Combined Effect of Dietary Phosphorus and Structured Exercise on Skeletal Muscle Degradation in Rats

Abstract

Phosphorus (P) has been associated with the availability of cellular energy. Protein metabolism, including both synthesis and degradation, requires energy in the form of ATP. Hence, P might impact protein metabolism through its association with ATP. Moreover, several studies have shown that dietary phosphorus content affects energy expenditure (EE). Most of the EE in the body is related to Lean Body Mass (LBM), and it is known that protein synthesis and degradation are major regulators of muscle mass.
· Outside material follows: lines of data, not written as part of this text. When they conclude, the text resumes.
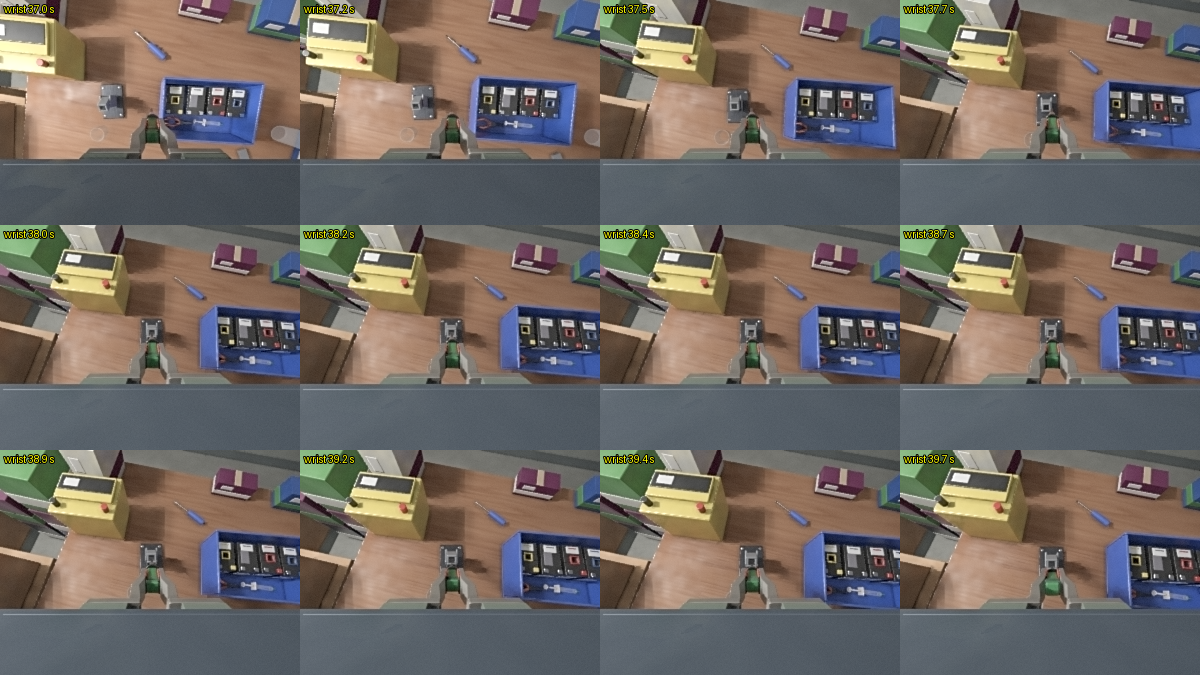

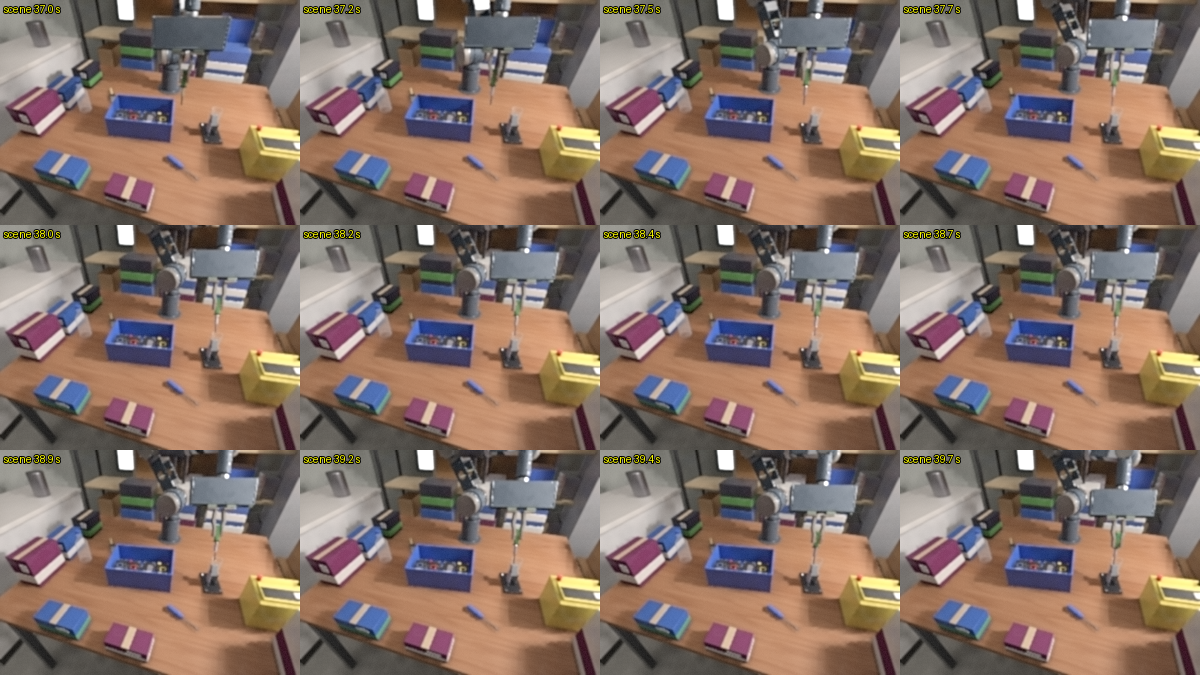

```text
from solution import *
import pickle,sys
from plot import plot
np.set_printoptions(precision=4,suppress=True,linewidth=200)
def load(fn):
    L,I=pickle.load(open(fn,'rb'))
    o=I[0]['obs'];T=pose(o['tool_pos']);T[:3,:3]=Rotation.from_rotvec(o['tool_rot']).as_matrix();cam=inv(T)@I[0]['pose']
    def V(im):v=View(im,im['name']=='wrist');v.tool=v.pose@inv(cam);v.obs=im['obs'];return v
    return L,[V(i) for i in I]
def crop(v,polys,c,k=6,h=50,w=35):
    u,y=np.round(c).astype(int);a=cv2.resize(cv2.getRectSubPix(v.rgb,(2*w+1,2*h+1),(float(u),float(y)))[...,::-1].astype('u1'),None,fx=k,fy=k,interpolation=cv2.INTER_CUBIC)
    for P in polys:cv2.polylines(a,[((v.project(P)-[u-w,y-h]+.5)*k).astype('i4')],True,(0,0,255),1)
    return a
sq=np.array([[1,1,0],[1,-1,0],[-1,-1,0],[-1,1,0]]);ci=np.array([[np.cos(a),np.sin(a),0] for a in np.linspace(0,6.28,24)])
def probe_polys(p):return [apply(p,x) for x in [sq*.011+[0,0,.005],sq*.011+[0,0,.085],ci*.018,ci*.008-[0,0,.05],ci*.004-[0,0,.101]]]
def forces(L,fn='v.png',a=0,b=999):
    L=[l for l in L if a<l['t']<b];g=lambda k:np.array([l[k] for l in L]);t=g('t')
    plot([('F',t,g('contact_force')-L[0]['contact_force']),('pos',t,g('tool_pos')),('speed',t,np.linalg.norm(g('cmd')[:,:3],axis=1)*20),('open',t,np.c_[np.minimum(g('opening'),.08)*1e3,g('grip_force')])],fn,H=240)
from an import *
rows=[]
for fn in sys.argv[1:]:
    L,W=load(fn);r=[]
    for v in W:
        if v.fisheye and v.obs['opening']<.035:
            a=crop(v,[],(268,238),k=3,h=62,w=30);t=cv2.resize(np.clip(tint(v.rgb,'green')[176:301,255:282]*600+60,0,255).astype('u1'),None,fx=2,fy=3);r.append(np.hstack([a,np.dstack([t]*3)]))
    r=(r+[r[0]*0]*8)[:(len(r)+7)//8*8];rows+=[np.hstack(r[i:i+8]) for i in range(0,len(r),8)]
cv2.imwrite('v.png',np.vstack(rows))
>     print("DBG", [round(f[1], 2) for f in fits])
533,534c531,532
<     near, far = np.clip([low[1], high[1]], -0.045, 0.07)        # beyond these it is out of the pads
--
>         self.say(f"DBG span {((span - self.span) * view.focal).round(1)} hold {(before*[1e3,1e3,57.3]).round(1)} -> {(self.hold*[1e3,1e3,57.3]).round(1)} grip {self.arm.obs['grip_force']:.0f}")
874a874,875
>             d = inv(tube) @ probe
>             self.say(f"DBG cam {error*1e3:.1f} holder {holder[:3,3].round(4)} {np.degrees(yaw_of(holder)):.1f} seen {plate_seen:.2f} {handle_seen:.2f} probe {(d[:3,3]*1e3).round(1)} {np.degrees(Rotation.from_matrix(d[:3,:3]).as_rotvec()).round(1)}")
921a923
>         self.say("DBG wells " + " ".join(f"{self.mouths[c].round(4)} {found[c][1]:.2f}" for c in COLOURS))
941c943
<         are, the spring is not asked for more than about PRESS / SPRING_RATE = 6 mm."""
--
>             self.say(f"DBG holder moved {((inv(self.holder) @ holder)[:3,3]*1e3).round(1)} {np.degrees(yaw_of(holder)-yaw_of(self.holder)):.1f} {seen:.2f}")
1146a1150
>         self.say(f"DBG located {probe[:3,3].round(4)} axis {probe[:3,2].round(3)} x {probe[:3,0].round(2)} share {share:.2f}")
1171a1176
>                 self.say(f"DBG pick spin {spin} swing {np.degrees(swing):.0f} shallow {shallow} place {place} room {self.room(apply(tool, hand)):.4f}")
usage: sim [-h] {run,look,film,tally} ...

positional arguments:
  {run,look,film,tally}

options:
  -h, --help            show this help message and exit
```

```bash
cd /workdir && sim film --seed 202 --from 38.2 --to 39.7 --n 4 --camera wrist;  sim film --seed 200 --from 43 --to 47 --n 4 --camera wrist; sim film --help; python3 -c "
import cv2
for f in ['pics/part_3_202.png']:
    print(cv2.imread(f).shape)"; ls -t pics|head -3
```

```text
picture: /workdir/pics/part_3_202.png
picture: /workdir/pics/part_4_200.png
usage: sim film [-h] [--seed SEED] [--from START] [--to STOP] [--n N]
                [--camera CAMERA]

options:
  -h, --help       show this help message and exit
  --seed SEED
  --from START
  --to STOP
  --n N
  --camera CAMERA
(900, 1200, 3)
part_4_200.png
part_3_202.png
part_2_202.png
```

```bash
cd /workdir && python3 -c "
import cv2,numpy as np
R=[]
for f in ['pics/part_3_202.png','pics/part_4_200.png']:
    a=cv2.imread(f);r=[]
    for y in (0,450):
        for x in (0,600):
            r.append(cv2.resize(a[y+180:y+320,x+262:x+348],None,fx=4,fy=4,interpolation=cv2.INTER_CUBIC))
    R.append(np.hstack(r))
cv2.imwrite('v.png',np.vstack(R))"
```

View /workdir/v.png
Previously, it has been shown that P intake higher than normal might increase protein synthesis, and in order to complete the image, we aim in this thesis to examine the individual and combined effect of dietary P and moderate-intensity running exercise routine on muscle degradation in rats.

Researchers, who studied protein homeostasis, have for a long time ignored the role of degradation. In eukaryotic cells, two major pathways—the ubiquitin-proteasome pathway and lysosomal proteolysis—mediate protein degradation. In this thesis, we will focus on studying parameters involved in the ubiquitin-proteasome pathway which are Forkhead box O 3 (FOXO3) and the catalytic sites of the Proteasome: Proteasome β1 (PSMB1) and Proteasome β5 (PSMB5).

After receiving approval from Institutional Animal Care and Use Committee of the American University of Beirut, two experiments were performed, Low Phosphorus (LP) (0.1%P, 0.2%P, and 0.3% P) and High Phosphorus (HP) (0.3%P, 0.6%P, and 1.2% P) diets. In each experiment, male rats were randomly divided into 3 groups (n=8), in which a sedentary or moderate-intensity exercise routine (30 minutes 5 days a week) was implemented. Following sacrifice, parameters involved in protein degradation from the ubiquitin-proteasome pathway, FOXO3, PSMB1, and PSMB5, were measured in gastrocnemius muscle using the following three techniques: Immunohistochemistry, Immunofluorescence, and Western Blot.

. With respect to PSMB1 and PSMB5, despite the fact that there was a significant change, however the pattern of values was inconsistent in response to P or/and E. In reference to FOXO3, the expression did not differ in response to exercise, however it increased as the intake of P increased. In conclusion, these collective results demonstrate that P ingestion above the standard level of 0.3%P may increase protein degradation in muscle.